這道題難度不大,先仿照 make-sum, make-product 寫出 make-exponentiation 函式,剩下的部分就很簡單了。
(define (make-exponentiation base exponent)
(cond ((=number? base 0) 0)
((=number? base 1) 1)
((and (number? base) (=number? exponent 0)) 1)
((and (number? base) (=number? exponent 1)) base)
((and (number? base) (number? exponent)) (* base (make-exponentiation base (- exponent 1))))
(else (list '** base exponent))))
(define (exponentiation? x) (and (pair? x) (eq? (car x) '**)))
(define (base e) (cadr e))
(define (exponent e) (caddr e))
(define (deriv exp var)
(cond ((number? exp) 0)
((variable? exp) (if (same-variable? exp var) 1 0))
((exponentiation? exp)
(let ((base (base exp))
(n (exponent exp)))
(if (same-variable? base var)
(make-product n
(make-exponentiation base (- n 1)))
0)))
((sum? exp) (make-sum (deriv (addend exp) var)

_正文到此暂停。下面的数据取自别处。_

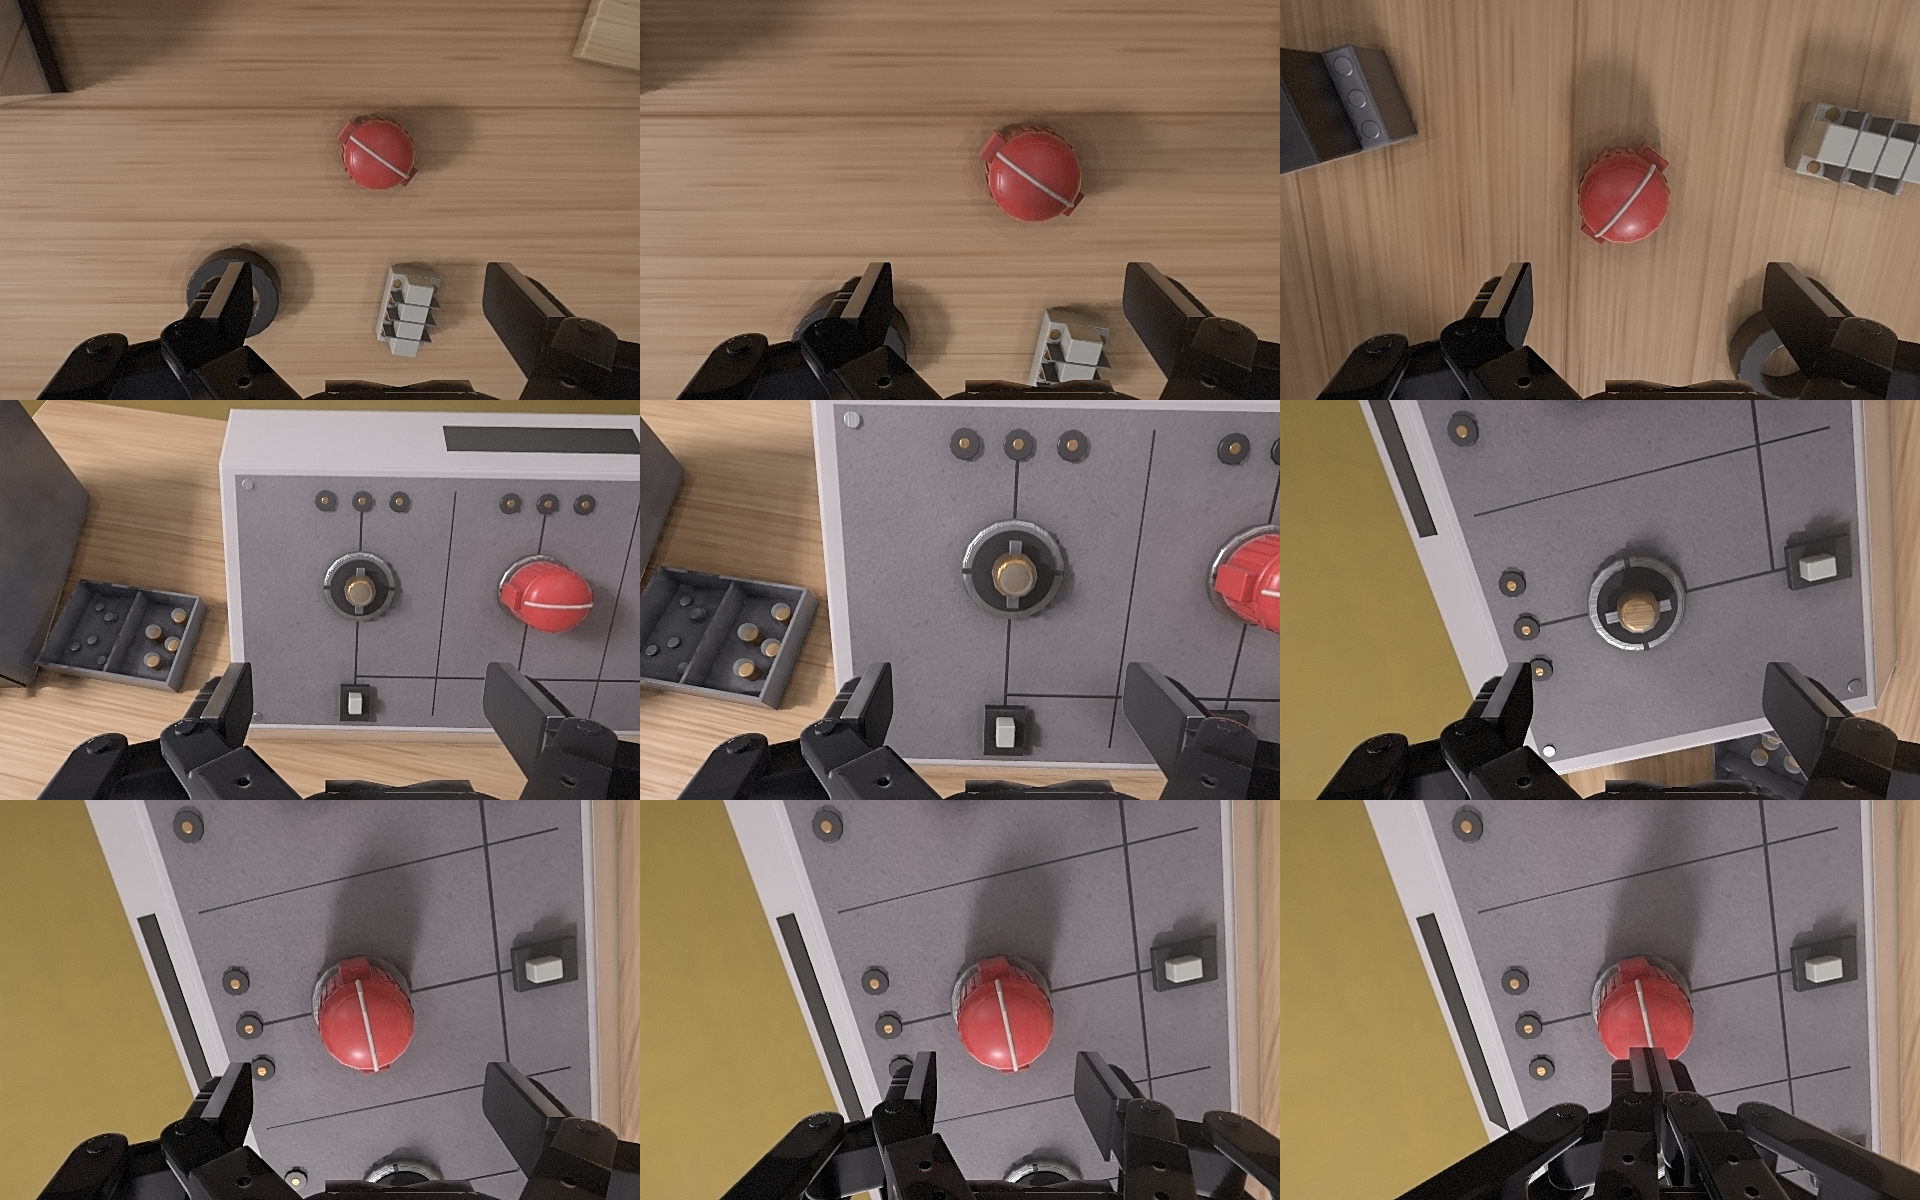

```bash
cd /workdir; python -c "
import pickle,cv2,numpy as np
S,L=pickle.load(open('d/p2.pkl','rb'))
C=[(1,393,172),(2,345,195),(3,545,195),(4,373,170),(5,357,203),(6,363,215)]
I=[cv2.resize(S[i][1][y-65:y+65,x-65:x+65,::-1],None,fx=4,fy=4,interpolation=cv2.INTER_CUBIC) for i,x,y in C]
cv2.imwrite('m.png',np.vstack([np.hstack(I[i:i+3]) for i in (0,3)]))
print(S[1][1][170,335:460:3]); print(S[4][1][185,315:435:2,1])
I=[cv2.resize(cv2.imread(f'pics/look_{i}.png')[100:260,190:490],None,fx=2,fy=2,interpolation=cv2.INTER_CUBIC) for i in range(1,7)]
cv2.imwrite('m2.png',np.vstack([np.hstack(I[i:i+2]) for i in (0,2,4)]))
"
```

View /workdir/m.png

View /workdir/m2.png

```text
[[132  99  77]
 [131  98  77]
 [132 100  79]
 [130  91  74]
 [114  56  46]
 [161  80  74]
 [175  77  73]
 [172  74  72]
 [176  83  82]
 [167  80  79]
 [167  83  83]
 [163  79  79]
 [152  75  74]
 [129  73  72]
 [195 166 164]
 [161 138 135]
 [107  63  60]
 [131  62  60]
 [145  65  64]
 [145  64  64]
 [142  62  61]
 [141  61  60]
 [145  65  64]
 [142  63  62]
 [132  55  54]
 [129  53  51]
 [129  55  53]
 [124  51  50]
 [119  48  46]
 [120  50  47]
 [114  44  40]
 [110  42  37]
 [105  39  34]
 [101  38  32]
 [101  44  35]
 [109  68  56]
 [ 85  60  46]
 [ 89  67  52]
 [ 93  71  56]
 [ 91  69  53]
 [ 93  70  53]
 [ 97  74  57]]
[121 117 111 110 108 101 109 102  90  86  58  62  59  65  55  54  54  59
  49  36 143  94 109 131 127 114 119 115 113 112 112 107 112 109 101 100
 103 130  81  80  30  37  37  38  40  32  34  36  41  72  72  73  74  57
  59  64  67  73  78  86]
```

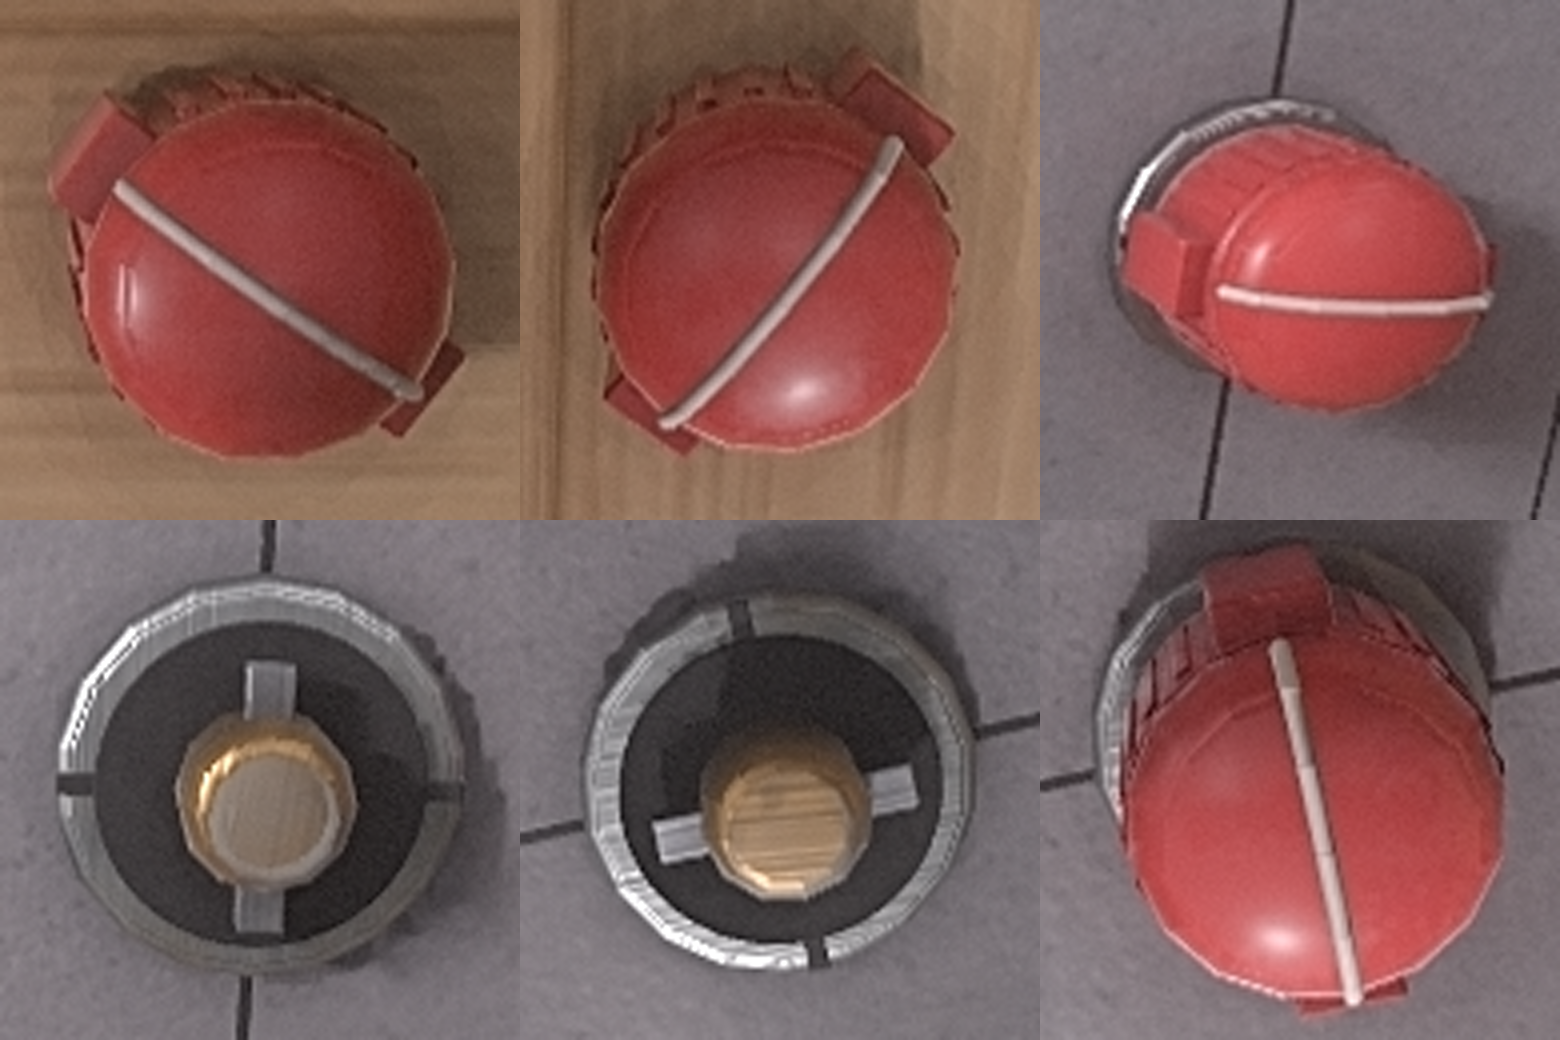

(deriv (augend exp) var)))
((product? exp)
(make-sum
(make-product (multiplier exp)
(deriv (multiplicand exp) var))
(make-product (deriv (multiplier exp) var)
(multiplicand exp))))
(else
(error "unknown expression type: DERIV" exp))))
(deriv '(** x 3) 'x)
(deriv '(** x 3) 'y)
; 執行結果
'(* 3 (** x 2))
0